La DACS, parce qu'elle a une expertise sur certains textes qu'elle a rédigés, dont elle a suivi le cours au Parlement et les éventuelles difficultés d'application, peut être un interlocuteur utile pour les juridictions, en apportant, par l'entremise des parquets généraux, une analyse juridique sur l'interprétation des textes. Ce travail auprès des parquets généraux ne revêt pas tant aujourd'hui un caractère hiérarchique qu'un caractère de soutien.

Enfin, la DACS travaille avec les parquets généraux à l'animation du réseau des avocats généraux chargés de la discipline des officiers publics et ministériels, qui sont placés sous mon autorité directe.

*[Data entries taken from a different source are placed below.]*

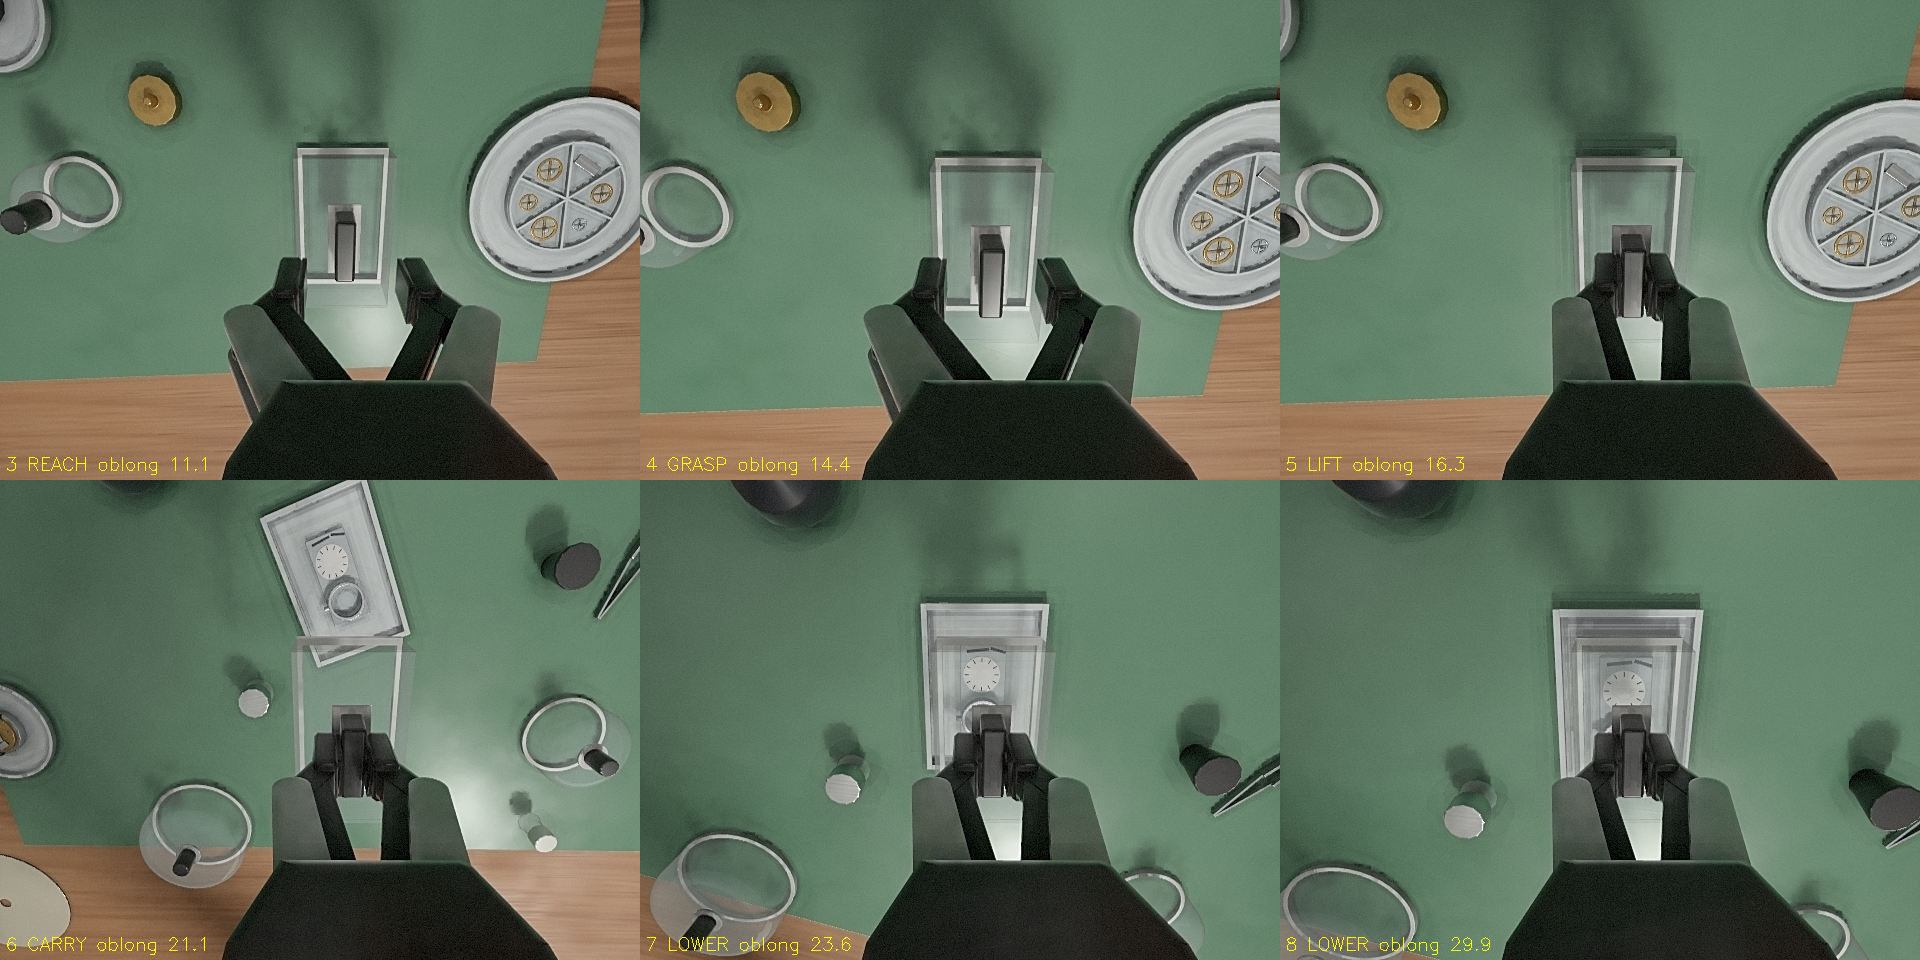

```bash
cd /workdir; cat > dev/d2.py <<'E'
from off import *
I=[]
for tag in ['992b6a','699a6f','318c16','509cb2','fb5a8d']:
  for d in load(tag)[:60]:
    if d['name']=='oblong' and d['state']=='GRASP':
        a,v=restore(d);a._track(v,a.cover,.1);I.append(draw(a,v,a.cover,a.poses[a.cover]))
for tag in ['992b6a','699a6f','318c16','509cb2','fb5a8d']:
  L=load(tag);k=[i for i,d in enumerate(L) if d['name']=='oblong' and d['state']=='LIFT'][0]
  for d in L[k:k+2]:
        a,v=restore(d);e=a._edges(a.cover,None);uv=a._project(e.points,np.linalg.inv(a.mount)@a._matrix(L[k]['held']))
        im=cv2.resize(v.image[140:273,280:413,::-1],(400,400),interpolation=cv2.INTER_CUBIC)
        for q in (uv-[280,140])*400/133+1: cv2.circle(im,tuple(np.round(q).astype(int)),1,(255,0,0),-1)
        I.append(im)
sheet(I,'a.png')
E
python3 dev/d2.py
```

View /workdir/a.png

Nous leur apportons le soutien et l'expertise dont ils ont besoin lorsqu'ils sont confrontés à des questions complexes.

J'ajoute en conclusion que les parquets généraux et les parquets en matière civile sont inégalement armés sur le territoire national. Le parquet civil représente une part réduite de l'activité des parquets. Dans de grandes juridictions, on peut y affecter des magistrats à plein temps, qui sont spécialisés. Á Paris, un service civil regroupe plusieurs magistrats aux spécialités diverses – état civil, tutelle, adoption, droit commercial – mais il n'en va pas de même partout. Dans les parquets de petite taille, l'activité civile peut représenter un mi-temps ou un quart de temps pour un magistrat du parquet ; s'il se trouve confronté à une affaire exceptionnellement complexe, il sera heureux que nous puissions lui apporter une expertise juridique et du soutien et nous serons à sa disposition. C'est dans cet esprit que la DACS travaille avec les procureurs généraux.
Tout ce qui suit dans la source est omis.